Stephanie was staring at him with wide-open eyes. "You would not"----she exclaimed, and then she paused.
"Yes, I would, and will," he answered with a sinister smile. "I and certain friends of mine have planned to make that box our own. The whole scheme is cut and dried; all the arrangements in connection with the journey are known to us; and so carefully have our plans been worked out, that it is next to impossible that we should fail."
"And you, George Crofton, my husband, have sunk to this--that you would become a common robber, a thief, a voleur!"

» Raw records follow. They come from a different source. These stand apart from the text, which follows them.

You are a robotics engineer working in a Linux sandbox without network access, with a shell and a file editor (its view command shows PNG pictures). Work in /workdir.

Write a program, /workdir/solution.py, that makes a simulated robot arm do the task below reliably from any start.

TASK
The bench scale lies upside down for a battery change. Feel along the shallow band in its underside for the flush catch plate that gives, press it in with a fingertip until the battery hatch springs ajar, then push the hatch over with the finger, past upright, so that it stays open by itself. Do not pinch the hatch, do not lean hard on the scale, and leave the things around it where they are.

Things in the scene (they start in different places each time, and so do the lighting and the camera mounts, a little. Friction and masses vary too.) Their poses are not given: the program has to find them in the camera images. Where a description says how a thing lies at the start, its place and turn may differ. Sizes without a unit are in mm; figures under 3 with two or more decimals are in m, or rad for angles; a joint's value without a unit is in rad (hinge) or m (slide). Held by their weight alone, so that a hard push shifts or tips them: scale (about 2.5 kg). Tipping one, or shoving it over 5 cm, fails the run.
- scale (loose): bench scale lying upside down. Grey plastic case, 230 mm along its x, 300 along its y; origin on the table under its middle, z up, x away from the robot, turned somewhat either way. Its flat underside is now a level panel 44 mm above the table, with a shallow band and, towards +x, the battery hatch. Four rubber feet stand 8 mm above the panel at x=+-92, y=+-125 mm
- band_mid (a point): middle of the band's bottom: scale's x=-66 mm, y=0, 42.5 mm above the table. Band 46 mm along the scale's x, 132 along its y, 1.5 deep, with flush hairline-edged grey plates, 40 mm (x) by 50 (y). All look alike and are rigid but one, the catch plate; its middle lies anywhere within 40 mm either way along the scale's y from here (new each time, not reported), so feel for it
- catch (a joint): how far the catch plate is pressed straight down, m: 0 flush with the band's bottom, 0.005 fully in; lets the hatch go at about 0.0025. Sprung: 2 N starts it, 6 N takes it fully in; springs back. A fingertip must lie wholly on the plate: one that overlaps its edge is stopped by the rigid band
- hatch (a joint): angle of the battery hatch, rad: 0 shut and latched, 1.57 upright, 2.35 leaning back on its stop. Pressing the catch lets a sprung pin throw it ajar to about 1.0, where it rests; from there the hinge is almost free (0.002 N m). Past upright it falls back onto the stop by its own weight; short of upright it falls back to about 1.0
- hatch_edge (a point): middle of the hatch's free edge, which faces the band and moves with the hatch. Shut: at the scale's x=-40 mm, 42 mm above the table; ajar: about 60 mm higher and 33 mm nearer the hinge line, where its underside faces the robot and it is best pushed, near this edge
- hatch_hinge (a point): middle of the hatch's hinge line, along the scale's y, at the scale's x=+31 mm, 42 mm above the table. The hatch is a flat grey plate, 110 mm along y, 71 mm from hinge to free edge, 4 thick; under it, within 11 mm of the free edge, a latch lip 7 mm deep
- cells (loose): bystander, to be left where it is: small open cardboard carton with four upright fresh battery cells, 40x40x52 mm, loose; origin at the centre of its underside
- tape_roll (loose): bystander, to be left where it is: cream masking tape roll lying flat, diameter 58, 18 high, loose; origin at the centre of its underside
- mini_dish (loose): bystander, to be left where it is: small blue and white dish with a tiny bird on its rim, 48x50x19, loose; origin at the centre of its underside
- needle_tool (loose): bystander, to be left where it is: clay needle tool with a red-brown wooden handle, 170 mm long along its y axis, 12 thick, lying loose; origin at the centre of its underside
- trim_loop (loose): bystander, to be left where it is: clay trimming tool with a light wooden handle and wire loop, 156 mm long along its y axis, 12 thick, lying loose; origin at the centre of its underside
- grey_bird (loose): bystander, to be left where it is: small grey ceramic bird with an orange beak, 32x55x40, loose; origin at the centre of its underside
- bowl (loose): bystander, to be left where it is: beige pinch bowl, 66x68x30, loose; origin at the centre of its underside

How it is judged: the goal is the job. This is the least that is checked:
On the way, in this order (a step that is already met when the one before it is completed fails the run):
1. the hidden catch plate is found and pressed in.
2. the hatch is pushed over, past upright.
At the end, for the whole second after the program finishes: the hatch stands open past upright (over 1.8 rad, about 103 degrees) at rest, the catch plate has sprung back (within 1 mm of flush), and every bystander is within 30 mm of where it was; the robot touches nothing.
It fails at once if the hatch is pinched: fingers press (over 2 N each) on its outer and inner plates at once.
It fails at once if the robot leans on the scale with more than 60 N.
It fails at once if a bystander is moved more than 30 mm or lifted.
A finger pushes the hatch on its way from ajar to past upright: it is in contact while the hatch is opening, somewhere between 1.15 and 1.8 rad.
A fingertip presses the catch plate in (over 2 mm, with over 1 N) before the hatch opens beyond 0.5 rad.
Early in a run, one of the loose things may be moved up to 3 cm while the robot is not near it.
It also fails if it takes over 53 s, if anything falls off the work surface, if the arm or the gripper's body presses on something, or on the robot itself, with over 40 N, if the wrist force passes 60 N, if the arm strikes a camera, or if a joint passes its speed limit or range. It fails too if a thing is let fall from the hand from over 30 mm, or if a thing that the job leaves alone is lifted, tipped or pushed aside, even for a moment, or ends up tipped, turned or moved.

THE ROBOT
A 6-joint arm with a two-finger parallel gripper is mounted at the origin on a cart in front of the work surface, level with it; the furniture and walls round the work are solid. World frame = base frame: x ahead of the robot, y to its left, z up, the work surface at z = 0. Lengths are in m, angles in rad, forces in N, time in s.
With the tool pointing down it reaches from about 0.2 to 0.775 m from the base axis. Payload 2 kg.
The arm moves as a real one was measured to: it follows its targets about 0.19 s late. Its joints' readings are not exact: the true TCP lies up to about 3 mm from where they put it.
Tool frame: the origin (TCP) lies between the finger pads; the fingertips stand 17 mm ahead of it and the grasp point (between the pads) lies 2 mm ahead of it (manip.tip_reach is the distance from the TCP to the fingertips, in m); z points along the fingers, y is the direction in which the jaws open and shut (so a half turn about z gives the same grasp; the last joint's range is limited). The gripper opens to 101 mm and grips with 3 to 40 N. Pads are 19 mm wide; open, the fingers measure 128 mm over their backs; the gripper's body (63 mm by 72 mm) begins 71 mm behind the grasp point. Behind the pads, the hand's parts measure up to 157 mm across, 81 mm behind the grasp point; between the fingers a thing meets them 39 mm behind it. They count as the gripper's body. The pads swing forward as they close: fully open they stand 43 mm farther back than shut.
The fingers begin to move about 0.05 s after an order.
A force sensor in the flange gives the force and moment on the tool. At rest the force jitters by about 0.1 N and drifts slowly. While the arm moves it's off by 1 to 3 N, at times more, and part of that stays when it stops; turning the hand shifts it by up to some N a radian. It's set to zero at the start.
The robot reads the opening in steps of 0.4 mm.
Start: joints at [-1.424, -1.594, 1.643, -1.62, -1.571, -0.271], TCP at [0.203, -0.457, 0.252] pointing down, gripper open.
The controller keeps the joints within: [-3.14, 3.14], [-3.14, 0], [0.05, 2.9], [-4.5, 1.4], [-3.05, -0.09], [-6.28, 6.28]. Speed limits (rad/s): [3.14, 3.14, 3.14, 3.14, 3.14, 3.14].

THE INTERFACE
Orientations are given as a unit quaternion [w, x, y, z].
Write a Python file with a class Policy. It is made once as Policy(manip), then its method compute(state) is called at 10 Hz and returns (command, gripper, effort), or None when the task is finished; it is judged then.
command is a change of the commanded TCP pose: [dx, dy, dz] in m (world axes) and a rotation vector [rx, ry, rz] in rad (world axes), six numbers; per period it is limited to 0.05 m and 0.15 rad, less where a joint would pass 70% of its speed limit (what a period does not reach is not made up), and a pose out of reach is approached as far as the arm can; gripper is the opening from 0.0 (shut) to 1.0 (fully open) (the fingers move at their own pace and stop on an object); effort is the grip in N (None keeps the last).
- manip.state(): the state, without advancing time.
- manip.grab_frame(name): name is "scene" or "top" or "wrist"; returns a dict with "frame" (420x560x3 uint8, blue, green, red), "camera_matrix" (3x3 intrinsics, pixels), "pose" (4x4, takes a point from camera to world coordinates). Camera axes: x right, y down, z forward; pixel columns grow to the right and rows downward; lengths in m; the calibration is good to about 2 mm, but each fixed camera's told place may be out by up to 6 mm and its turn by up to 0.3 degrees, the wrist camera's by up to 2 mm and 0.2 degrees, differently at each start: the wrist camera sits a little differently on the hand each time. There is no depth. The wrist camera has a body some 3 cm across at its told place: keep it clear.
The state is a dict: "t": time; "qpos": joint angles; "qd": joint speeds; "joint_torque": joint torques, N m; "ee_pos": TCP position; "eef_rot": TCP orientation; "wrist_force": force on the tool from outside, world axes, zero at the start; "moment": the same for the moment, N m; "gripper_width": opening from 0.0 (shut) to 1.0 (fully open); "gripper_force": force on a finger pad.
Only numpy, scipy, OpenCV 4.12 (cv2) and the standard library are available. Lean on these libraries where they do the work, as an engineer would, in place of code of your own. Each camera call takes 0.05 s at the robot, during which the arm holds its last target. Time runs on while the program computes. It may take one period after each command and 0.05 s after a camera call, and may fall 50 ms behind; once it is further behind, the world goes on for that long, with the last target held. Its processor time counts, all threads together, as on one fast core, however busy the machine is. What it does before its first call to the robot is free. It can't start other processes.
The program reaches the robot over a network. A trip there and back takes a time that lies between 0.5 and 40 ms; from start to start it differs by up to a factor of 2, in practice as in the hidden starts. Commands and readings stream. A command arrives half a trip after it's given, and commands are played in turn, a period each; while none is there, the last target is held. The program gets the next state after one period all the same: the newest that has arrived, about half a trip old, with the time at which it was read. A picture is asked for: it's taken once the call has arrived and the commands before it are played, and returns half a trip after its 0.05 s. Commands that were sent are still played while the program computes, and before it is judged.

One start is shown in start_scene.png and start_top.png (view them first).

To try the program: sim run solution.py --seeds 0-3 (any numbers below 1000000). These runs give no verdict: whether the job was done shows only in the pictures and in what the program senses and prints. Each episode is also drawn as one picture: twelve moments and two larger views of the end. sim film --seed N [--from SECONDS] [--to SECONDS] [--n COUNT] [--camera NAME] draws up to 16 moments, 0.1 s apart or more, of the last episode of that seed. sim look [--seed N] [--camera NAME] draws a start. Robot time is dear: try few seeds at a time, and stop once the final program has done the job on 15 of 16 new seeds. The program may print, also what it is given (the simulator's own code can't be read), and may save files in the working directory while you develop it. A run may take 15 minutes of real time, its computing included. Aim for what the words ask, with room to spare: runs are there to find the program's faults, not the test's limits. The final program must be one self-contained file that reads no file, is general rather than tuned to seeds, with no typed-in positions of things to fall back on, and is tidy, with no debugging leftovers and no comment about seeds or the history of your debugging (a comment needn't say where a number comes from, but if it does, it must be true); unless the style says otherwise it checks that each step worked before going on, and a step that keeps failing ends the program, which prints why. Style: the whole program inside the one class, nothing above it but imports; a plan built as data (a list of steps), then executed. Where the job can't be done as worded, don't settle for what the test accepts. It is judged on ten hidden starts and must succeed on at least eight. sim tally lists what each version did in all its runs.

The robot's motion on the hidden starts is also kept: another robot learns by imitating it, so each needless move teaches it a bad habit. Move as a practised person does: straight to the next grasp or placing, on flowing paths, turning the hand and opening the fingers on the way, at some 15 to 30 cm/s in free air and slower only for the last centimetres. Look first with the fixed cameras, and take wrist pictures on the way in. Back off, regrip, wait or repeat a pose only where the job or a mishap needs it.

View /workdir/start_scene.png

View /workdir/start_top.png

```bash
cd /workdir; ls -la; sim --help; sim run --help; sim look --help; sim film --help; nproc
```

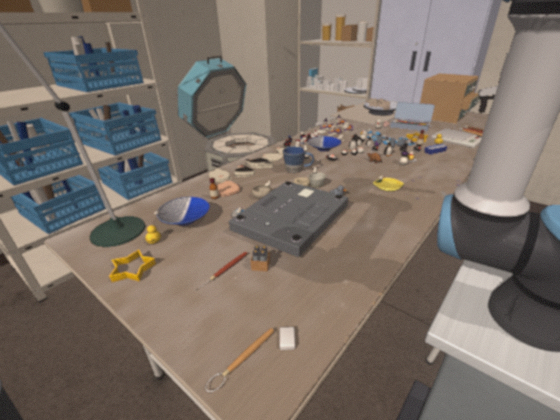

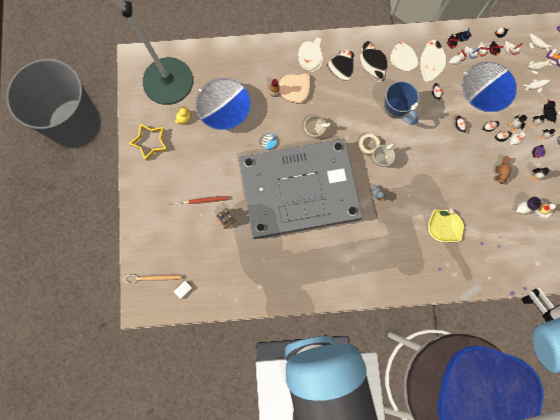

His face darkened ominously, and the gash in his lip looked as large again as it usually did. "What would you have?" he asked with a snarl. "My cursed ill-luck has driven me to it. I cannot starve, neither will I."
For a little while neither spoke.
"I didn't think you would take my news like this, Steph," he said presently. "Think of the prize! How is it possible for a man fixed as I am to resist trying to make it his own? One half comes to me because the plan is mine, but of course I can't work without confederates. My share will be worth ten thousand at the very least; and then, hey presto for the New World and a fresh start in life with a clean slate!--What say you, Steph?"
"At present, I say nothing more than I have said already," she answered coldly. "I must have time to think."